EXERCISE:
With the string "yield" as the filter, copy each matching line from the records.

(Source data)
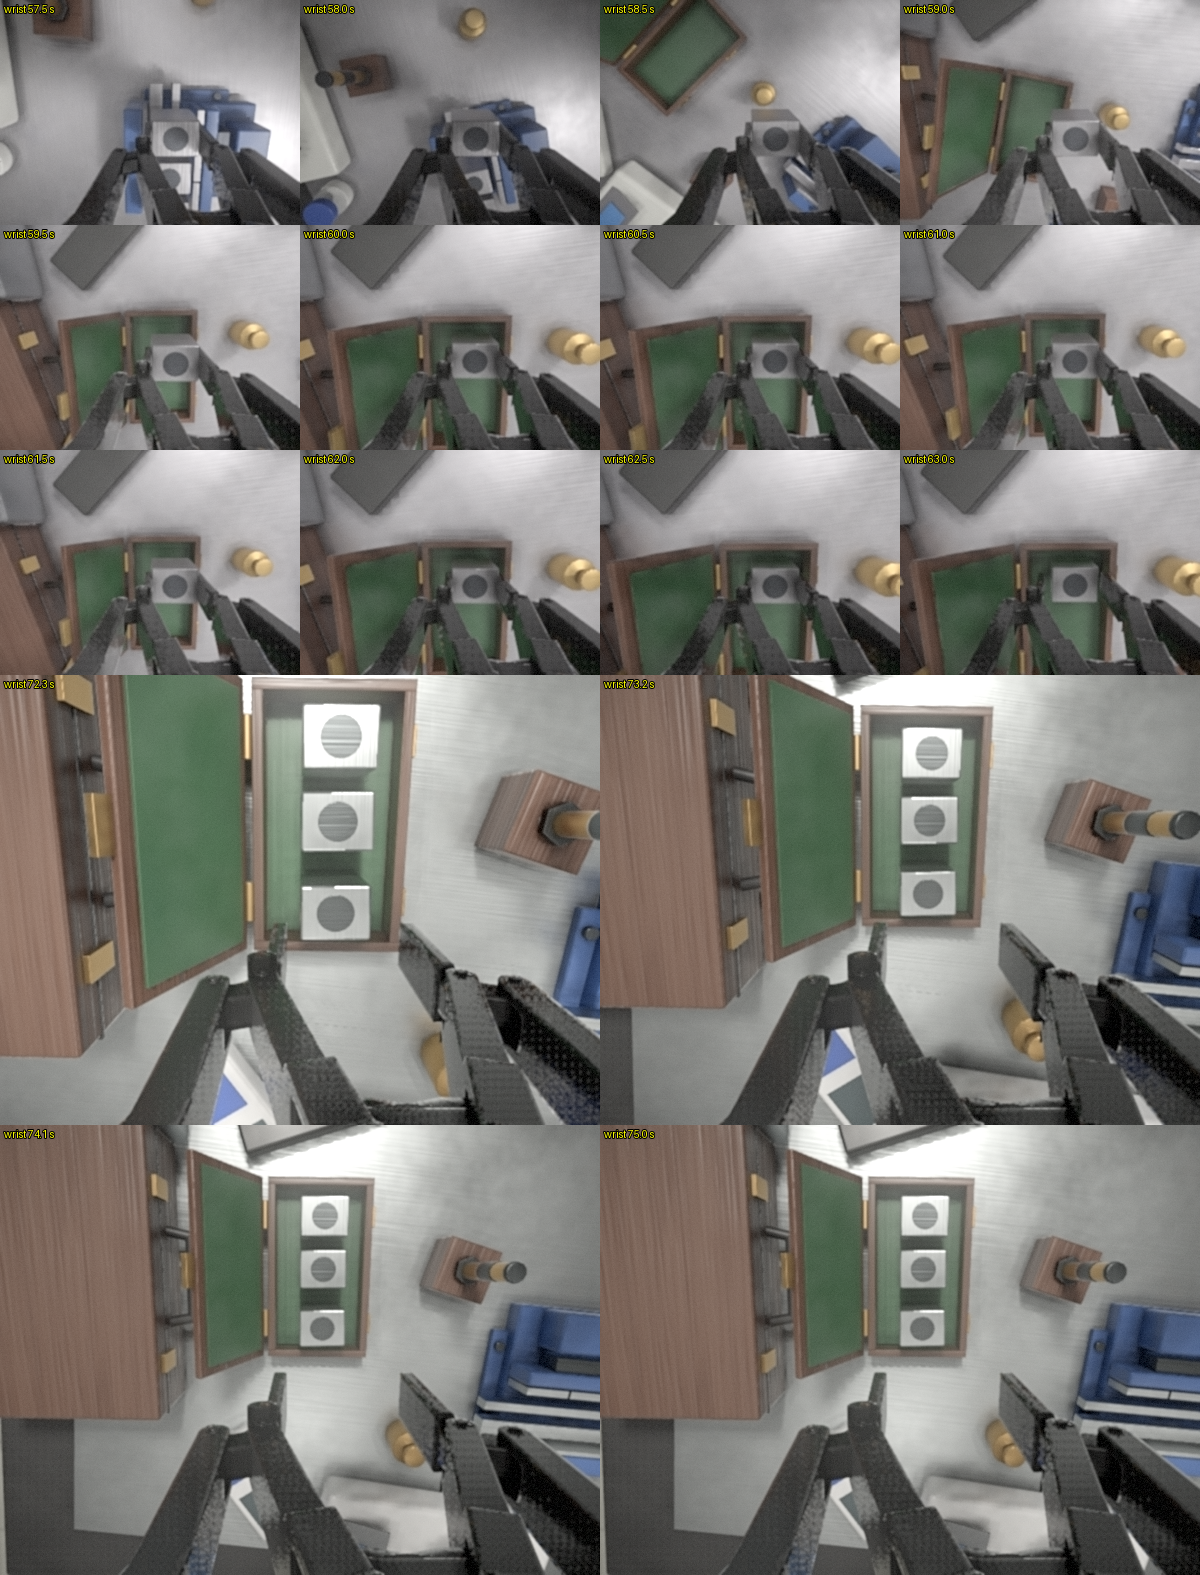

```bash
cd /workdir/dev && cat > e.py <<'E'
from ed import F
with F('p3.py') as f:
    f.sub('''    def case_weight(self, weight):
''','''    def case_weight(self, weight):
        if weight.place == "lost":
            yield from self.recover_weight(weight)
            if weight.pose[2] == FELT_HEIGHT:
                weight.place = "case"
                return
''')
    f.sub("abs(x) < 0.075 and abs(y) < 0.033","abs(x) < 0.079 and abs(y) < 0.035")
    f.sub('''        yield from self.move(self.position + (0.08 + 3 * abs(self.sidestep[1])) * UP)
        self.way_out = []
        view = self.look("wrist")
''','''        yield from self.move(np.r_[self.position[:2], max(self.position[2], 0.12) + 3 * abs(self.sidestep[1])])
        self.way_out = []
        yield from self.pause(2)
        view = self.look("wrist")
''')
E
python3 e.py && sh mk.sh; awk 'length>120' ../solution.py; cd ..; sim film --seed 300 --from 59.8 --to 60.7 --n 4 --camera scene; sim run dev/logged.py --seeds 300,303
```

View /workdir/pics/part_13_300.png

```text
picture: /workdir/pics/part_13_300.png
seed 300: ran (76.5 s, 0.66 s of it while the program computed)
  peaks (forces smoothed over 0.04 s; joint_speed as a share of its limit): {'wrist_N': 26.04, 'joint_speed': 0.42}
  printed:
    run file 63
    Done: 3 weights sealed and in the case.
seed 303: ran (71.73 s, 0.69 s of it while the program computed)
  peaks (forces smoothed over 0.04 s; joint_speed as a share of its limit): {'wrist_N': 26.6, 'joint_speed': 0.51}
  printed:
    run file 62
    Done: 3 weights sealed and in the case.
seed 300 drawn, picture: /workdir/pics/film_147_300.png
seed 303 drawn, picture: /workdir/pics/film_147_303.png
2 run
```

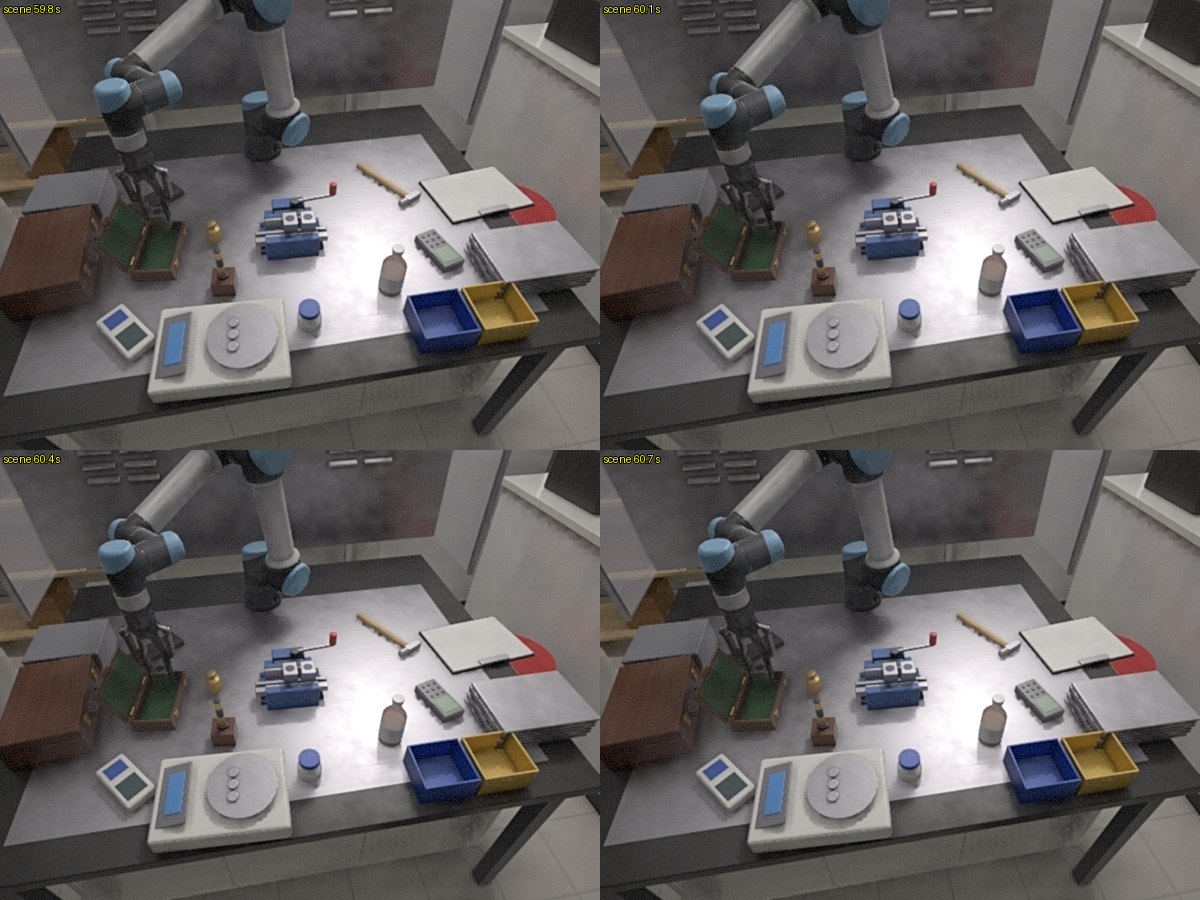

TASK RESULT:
            yield from self.recover_weight(weight)
    f.sub('''        yield from self.move(self.position + (0.08 + 3 * abs(self.sidestep[1])) * UP)
''','''        yield from self.move(np.r_[self.position[:2], max(self.position[2], 0.12) + 3 * abs(self.sidestep[1])])
        yield from self.pause(2)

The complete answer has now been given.